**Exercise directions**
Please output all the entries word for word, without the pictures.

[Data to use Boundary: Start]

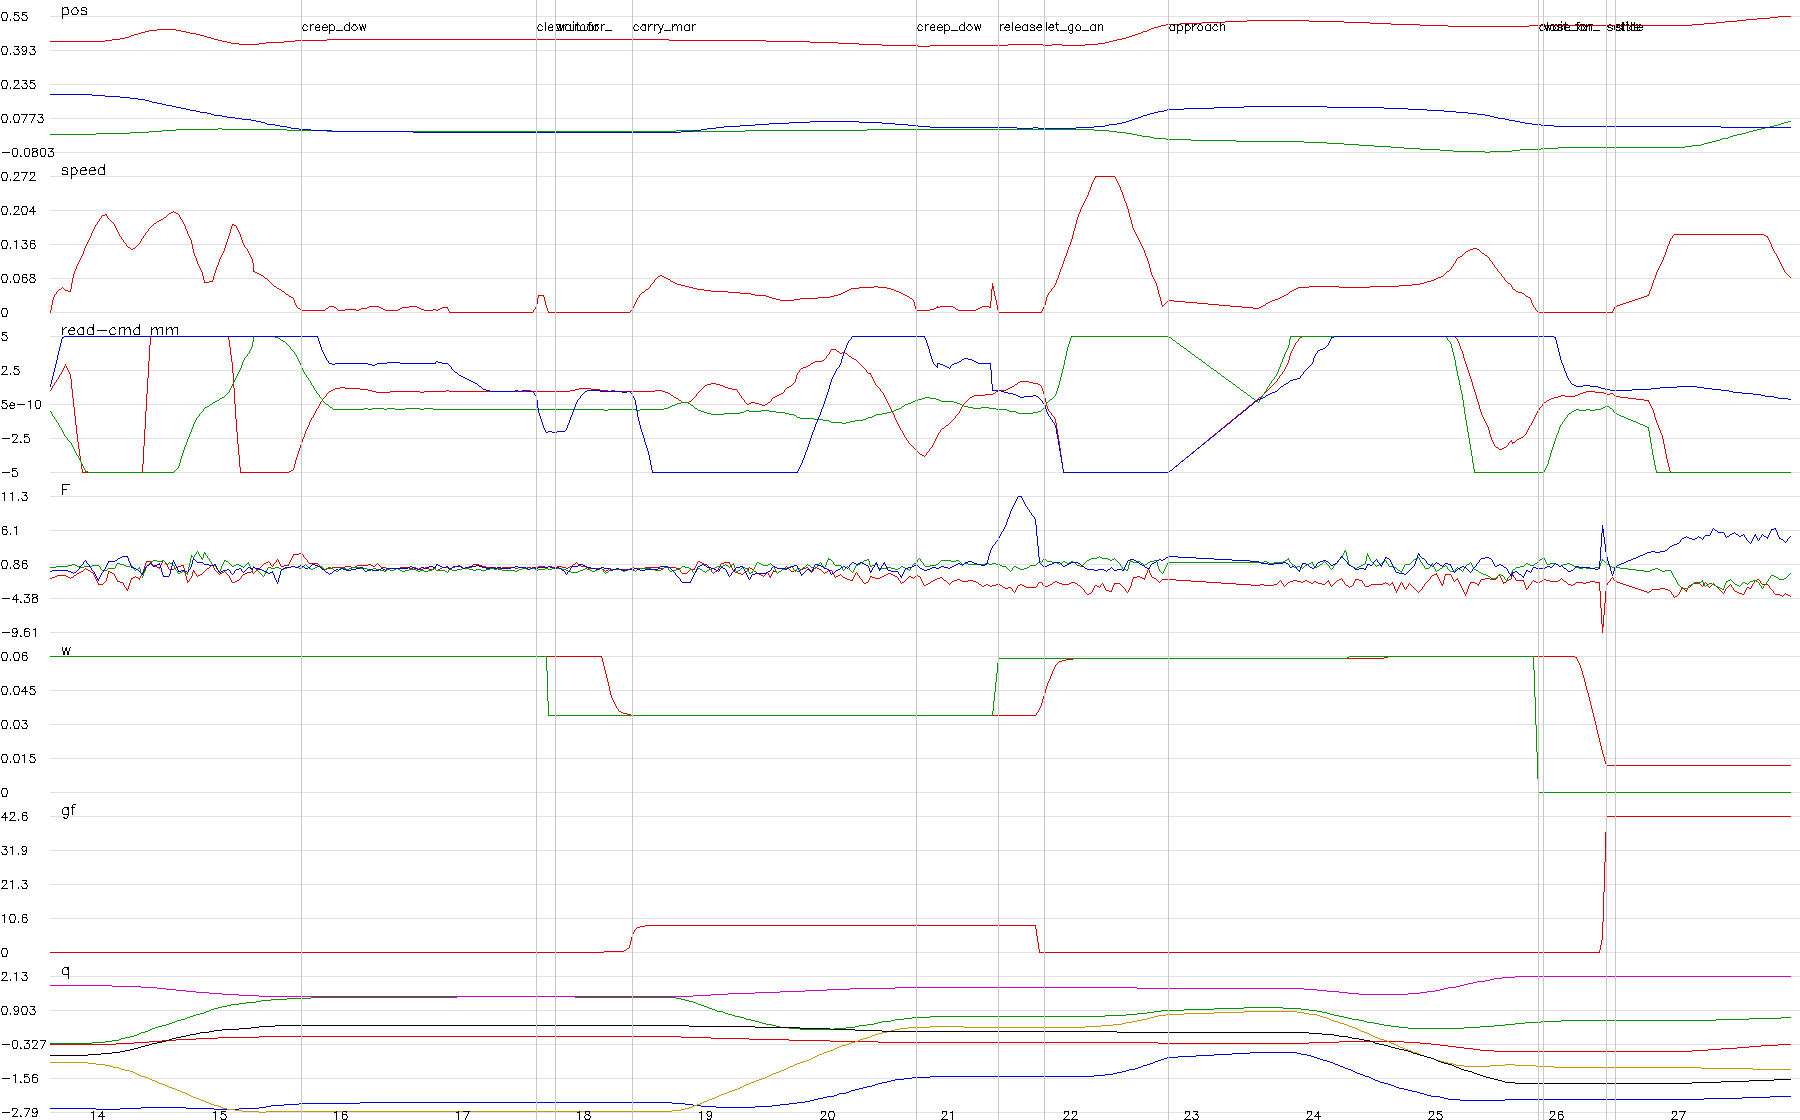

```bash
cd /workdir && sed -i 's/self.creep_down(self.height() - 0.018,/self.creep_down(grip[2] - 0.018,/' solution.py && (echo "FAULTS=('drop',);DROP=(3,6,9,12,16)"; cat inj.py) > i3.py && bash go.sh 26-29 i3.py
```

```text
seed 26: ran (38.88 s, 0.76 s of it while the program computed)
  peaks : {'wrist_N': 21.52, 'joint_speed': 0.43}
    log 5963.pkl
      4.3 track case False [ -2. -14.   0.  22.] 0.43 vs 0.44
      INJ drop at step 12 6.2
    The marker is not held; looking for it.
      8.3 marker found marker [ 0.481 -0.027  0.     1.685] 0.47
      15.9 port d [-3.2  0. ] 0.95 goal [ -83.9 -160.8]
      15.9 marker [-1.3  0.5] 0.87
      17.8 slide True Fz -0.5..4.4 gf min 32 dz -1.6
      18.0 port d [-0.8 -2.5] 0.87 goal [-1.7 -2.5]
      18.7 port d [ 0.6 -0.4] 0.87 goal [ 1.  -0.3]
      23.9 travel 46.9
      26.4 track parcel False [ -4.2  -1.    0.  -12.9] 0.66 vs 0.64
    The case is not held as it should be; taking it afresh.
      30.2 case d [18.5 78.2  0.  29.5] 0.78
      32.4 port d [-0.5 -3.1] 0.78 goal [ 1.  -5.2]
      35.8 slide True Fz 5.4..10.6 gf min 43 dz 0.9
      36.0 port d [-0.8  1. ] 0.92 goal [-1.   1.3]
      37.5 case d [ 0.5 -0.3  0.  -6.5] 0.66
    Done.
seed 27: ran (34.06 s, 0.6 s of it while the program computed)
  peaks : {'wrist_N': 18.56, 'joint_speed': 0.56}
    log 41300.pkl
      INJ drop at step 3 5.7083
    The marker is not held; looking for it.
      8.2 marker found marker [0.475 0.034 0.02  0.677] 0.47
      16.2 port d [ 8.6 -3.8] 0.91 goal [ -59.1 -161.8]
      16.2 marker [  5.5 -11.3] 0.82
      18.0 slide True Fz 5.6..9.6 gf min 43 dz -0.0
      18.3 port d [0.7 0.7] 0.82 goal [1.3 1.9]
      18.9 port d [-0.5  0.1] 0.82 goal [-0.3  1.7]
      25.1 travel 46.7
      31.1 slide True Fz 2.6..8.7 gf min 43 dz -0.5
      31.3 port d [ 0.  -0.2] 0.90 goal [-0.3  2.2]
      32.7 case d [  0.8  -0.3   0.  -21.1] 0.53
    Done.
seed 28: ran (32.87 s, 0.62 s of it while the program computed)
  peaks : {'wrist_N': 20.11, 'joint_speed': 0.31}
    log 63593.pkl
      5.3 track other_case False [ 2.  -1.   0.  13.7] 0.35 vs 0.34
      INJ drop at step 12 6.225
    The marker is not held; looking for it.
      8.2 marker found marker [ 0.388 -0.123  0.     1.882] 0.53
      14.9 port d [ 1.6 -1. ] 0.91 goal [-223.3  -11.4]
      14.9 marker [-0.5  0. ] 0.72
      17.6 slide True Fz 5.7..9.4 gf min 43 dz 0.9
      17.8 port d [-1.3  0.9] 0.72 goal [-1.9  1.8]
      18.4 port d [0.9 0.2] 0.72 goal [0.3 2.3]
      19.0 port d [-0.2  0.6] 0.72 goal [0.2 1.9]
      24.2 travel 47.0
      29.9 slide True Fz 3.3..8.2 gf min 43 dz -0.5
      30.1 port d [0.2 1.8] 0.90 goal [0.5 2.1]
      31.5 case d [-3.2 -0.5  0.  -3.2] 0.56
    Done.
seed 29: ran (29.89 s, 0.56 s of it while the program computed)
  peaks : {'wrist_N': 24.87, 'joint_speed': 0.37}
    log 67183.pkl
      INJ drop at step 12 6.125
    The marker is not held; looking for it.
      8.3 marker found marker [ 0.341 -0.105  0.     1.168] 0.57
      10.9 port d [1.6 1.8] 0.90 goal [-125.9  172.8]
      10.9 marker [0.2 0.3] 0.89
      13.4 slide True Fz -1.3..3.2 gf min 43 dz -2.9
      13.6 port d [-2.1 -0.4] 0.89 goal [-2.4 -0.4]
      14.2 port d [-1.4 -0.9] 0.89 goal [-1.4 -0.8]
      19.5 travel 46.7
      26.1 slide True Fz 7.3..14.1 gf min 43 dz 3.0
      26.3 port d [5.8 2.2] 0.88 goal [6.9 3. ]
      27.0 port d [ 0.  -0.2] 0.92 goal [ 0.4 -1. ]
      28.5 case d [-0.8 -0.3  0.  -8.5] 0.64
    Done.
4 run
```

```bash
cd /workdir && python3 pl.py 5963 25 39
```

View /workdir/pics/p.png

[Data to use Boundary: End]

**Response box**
```bash
cd /workdir && sed -i 's/self.creep_down(self.height() - 0.018,/self.creep_down(grip[2] - 0.018,/' solution.py && (echo "FAULTS=('drop',);DROP=(3,6,9,12,16)"; cat inj.py) > i3.py && bash go.sh 26-29 i3.py
```

```text
seed 26: ran (38.88 s, 0.76 s of it while the program computed)
  peaks : {'wrist_N': 21.52, 'joint_speed': 0.43}
    log 5963.pkl
      4.3 track case False [ -2. -14.   0.  22.] 0.43 vs 0.44
      INJ drop at step 12 6.2
    The marker is not held; looking for it.
      8.3 marker found marker [ 0.481 -0.027  0.     1.685] 0.47
      15.9 port d [-3.2  0. ] 0.95 goal [ -83.9 -160.8]
      15.9 marker [-1.3  0.5] 0.87
      17.8 slide True Fz -0.5..4.4 gf min 32 dz -1.6
      18.0 port d [-0.8 -2.5] 0.87 goal [-1.7 -2.5]
      18.7 port d [ 0.6 -0.4] 0.87 goal [ 1.  -0.3]
      23.9 travel 46.9
      26.4 track parcel False [ -4.2  -1.    0.  -12.9] 0.66 vs 0.64
    The case is not held as it should be; taking it afresh.
      30.2 case d [18.5 78.2  0.  29.5] 0.78
      32.4 port d [-0.5 -3.1] 0.78 goal [ 1.  -5.2]
      35.8 slide True Fz 5.4..10.6 gf min 43 dz 0.9
      36.0 port d [-0.8  1. ] 0.92 goal [-1.   1.3]
      37.5 case d [ 0.5 -0.3  0.  -6.5] 0.66
    Done.
seed 27: ran (34.06 s, 0.6 s of it while the program computed)
  peaks : {'wrist_N': 18.56, 'joint_speed': 0.56}
    log 41300.pkl
      INJ drop at step 3 5.7083
    The marker is not held; looking for it.
      8.2 marker found marker [0.475 0.034 0.02  0.677] 0.47
      16.2 port d [ 8.6 -3.8] 0.91 goal [ -59.1 -161.8]
      16.2 marker [  5.5 -11.3] 0.82
      18.0 slide True Fz 5.6..9.6 gf min 43 dz -0.0
      18.3 port d [0.7 0.7] 0.82 goal [1.3 1.9]
      18.9 port d [-0.5  0.1] 0.82 goal [-0.3  1.7]
      25.1 travel 46.7
      31.1 slide True Fz 2.6..8.7 gf min 43 dz -0.5
      31.3 port d [ 0.  -0.2] 0.90 goal [-0.3  2.2]
      32.7 case d [  0.8  -0.3   0.  -21.1] 0.53
    Done.
seed 28: ran (32.87 s, 0.62 s of it while the program computed)
  peaks : {'wrist_N': 20.11, 'joint_speed': 0.31}
    log 63593.pkl
      5.3 track other_case False [ 2.  -1.   0.  13.7] 0.35 vs 0.34
      INJ drop at step 12 6.225
    The marker is not held; looking for it.
      8.2 marker found marker [ 0.388 -0.123  0.     1.882] 0.53
      14.9 port d [ 1.6 -1. ] 0.91 goal [-223.3  -11.4]
      14.9 marker [-0.5  0. ] 0.72
      17.6 slide True Fz 5.7..9.4 gf min 43 dz 0.9
      17.8 port d [-1.3  0.9] 0.72 goal [-1.9  1.8]
      18.4 port d [0.9 0.2] 0.72 goal [0.3 2.3]
      19.0 port d [-0.2  0.6] 0.72 goal [0.2 1.9]
      24.2 travel 47.0
      29.9 slide True Fz 3.3..8.2 gf min 43 dz -0.5
      30.1 port d [0.2 1.8] 0.90 goal [0.5 2.1]
      31.5 case d [-3.2 -0.5  0.  -3.2] 0.56
    Done.
seed 29: ran (29.89 s, 0.56 s of it while the program computed)
  peaks : {'wrist_N': 24.87, 'joint_speed': 0.37}
    log 67183.pkl
      INJ drop at step 12 6.125
    The marker is not held; looking for it.
      8.3 marker found marker [ 0.341 -0.105  0.     1.168] 0.57
      10.9 port d [1.6 1.8] 0.90 goal [-125.9  172.8]
      10.9 marker [0.2 0.3] 0.89
      13.4 slide True Fz -1.3..3.2 gf min 43 dz -2.9
      13.6 port d [-2.1 -0.4] 0.89 goal [-2.4 -0.4]
      14.2 port d [-1.4 -0.9] 0.89 goal [-1.4 -0.8]
      19.5 travel 46.7
      26.1 slide True Fz 7.3..14.1 gf min 43 dz 3.0
      26.3 port d [5.8 2.2] 0.88 goal [6.9 3. ]
      27.0 port d [ 0.  -0.2] 0.92 goal [ 0.4 -1. ]
      28.5 case d [-0.8 -0.3  0.  -8.5] 0.64
    Done.
4 run
```

```bash
cd /workdir && python3 pl.py 5963 25 39
```

View /workdir/pics/p.png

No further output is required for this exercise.